Seasonal neurogenomic changes provide genetic links between male song and testosterone-mediated neurogenesis in a wild songbird

Seasonal changes in testosterone mediate the transition from reduced singing in the non-breeding season to high song rates in the early breeding season in male temperate songbirds, a process accompanied by marked neurogenesis in song control regions of the brain. However, the resulting genetic changes and their association with the subsequent behavioral, neuroanatomical and reproductive changes remain poorly understood. Here, we compared gene expression in HVC, a major song control nucleus, between the non-breeding and breeding season in male northern house wrens ( Troglodytes aedon ) and we examined associations with HVC volume, plasma testosterone concentrations, and testes size. Differential gene expression analysis identified three genes (CLIP4, FAM169A, and TTR) consistently linked to seasonal transitions from non-breeding to three breeding stages (pre-laying, egg-laying and incubation). Notably, TTR, which transports thyroid hormone (TH), was highly expressed in the nonbreeding season, consistent with a possible role of TH in regulating seasonal shifts in song output and structure.
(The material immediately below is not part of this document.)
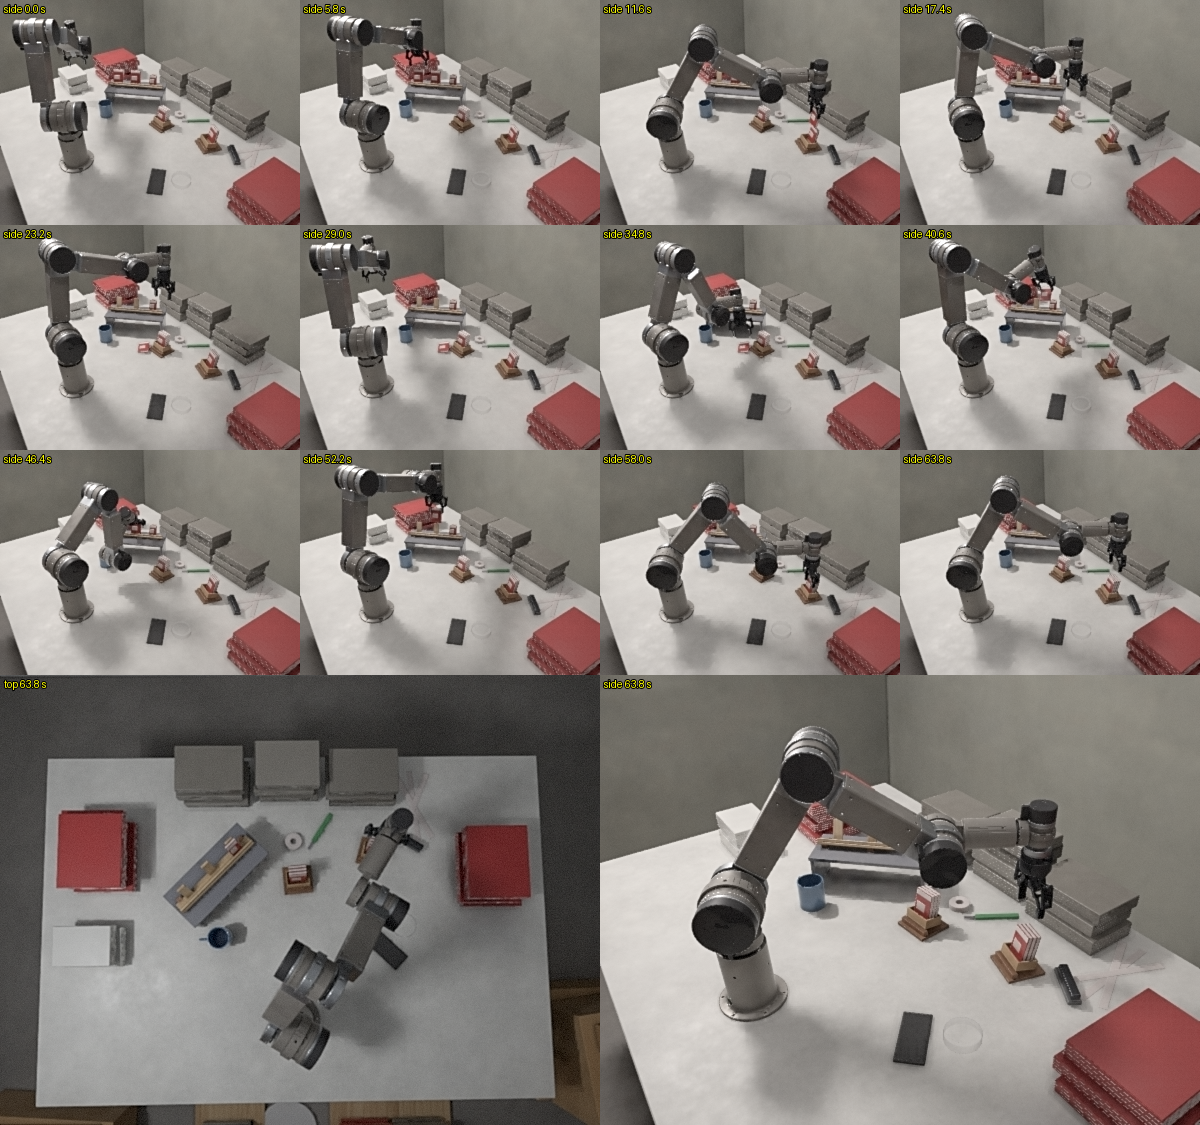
We also identified seasonal changes in networks of genes related to neural connectivity, cellular restructuring, and cell migration. Weighted gene co-expression network analysis (WGCNA) revealed gene clusters specifically correlated with testosterone and HVC volume. Testosterone-associated genes included genes involved in neural circuit remodeling, chromatin organization, and cytoskeletal dynamics, consistent with testosterone-mediated regulation of these neuroanatomical changes. Genes linked to seasonal increases in HVC volume were involved in neuronal restructuring and neuron migration, implicating these genes in seasonal neurogenesis. Together, our findings link novel gene expression patterns to hormone regulation and neurogenesis underlying seasonal transitions in birdsong.